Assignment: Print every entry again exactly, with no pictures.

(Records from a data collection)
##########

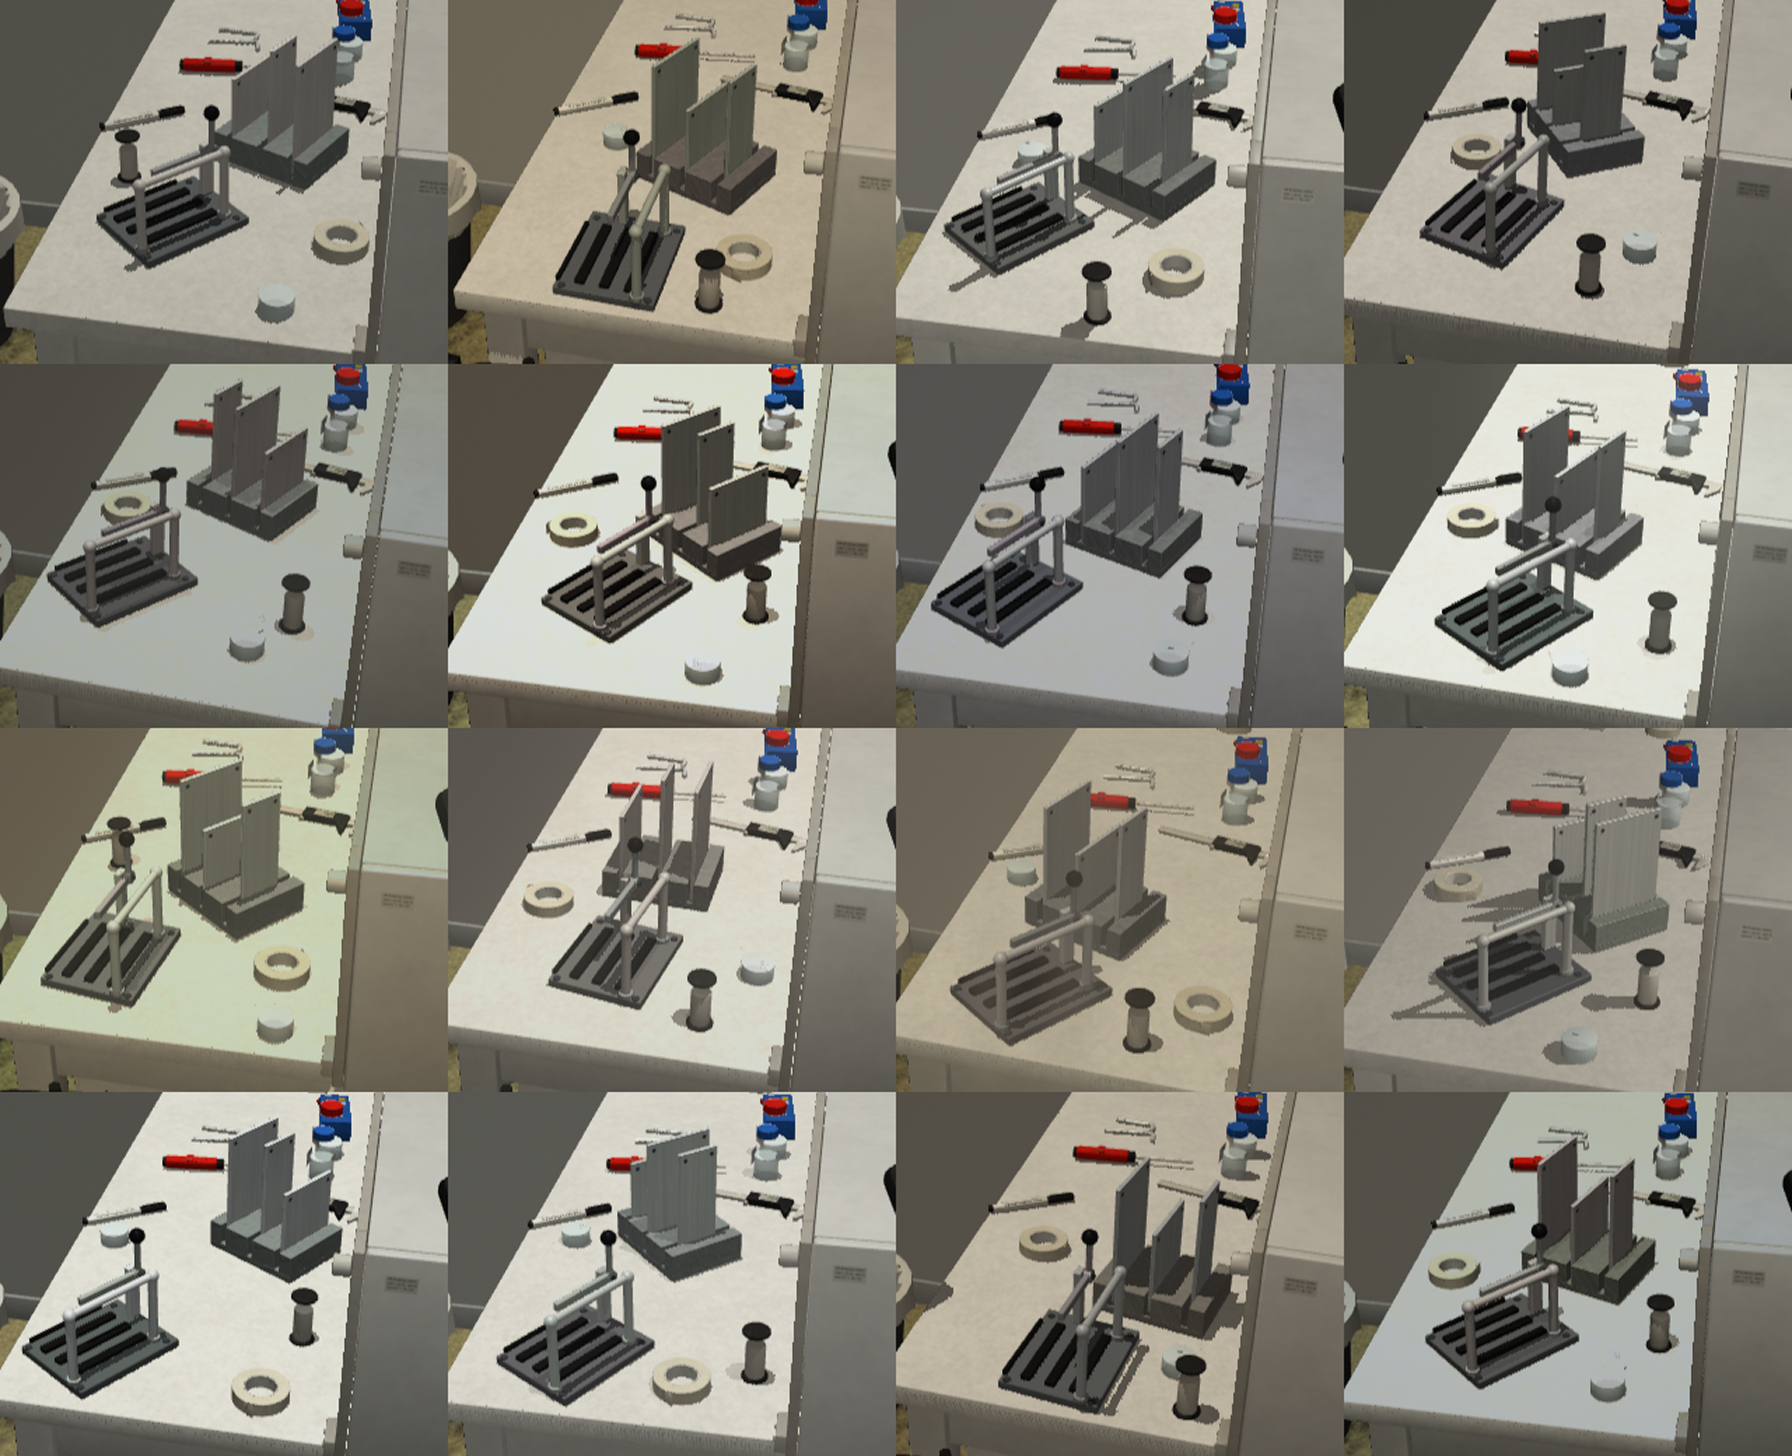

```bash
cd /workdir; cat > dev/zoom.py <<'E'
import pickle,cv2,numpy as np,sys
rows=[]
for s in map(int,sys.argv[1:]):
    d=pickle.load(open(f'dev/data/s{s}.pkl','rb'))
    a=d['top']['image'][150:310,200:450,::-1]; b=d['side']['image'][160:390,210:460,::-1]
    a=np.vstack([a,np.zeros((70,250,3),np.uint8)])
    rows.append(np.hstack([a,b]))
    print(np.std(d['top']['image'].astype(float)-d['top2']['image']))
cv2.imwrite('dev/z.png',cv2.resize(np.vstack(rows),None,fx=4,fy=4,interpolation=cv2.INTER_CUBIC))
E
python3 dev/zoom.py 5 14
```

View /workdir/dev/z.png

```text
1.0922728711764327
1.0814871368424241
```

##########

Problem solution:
```bash
cd /workdir; cat > dev/zoom.py <<'E'
import pickle,cv2,numpy as np,sys
rows=[]
for s in map(int,sys.argv[1:]):
    d=pickle.load(open(f'dev/data/s{s}.pkl','rb'))
    a=d['top']['image'][150:310,200:450,::-1]; b=d['side']['image'][160:390,210:460,::-1]
    a=np.vstack([a,np.zeros((70,250,3),np.uint8)])
    rows.append(np.hstack([a,b]))
    print(np.std(d['top']['image'].astype(float)-d['top2']['image']))
cv2.imwrite('dev/z.png',cv2.resize(np.vstack(rows),None,fx=4,fy=4,interpolation=cv2.INTER_CUBIC))
E
python3 dev/zoom.py 5 14
```

View /workdir/dev/z.png

```text
1.0922728711764327
1.0814871368424241
```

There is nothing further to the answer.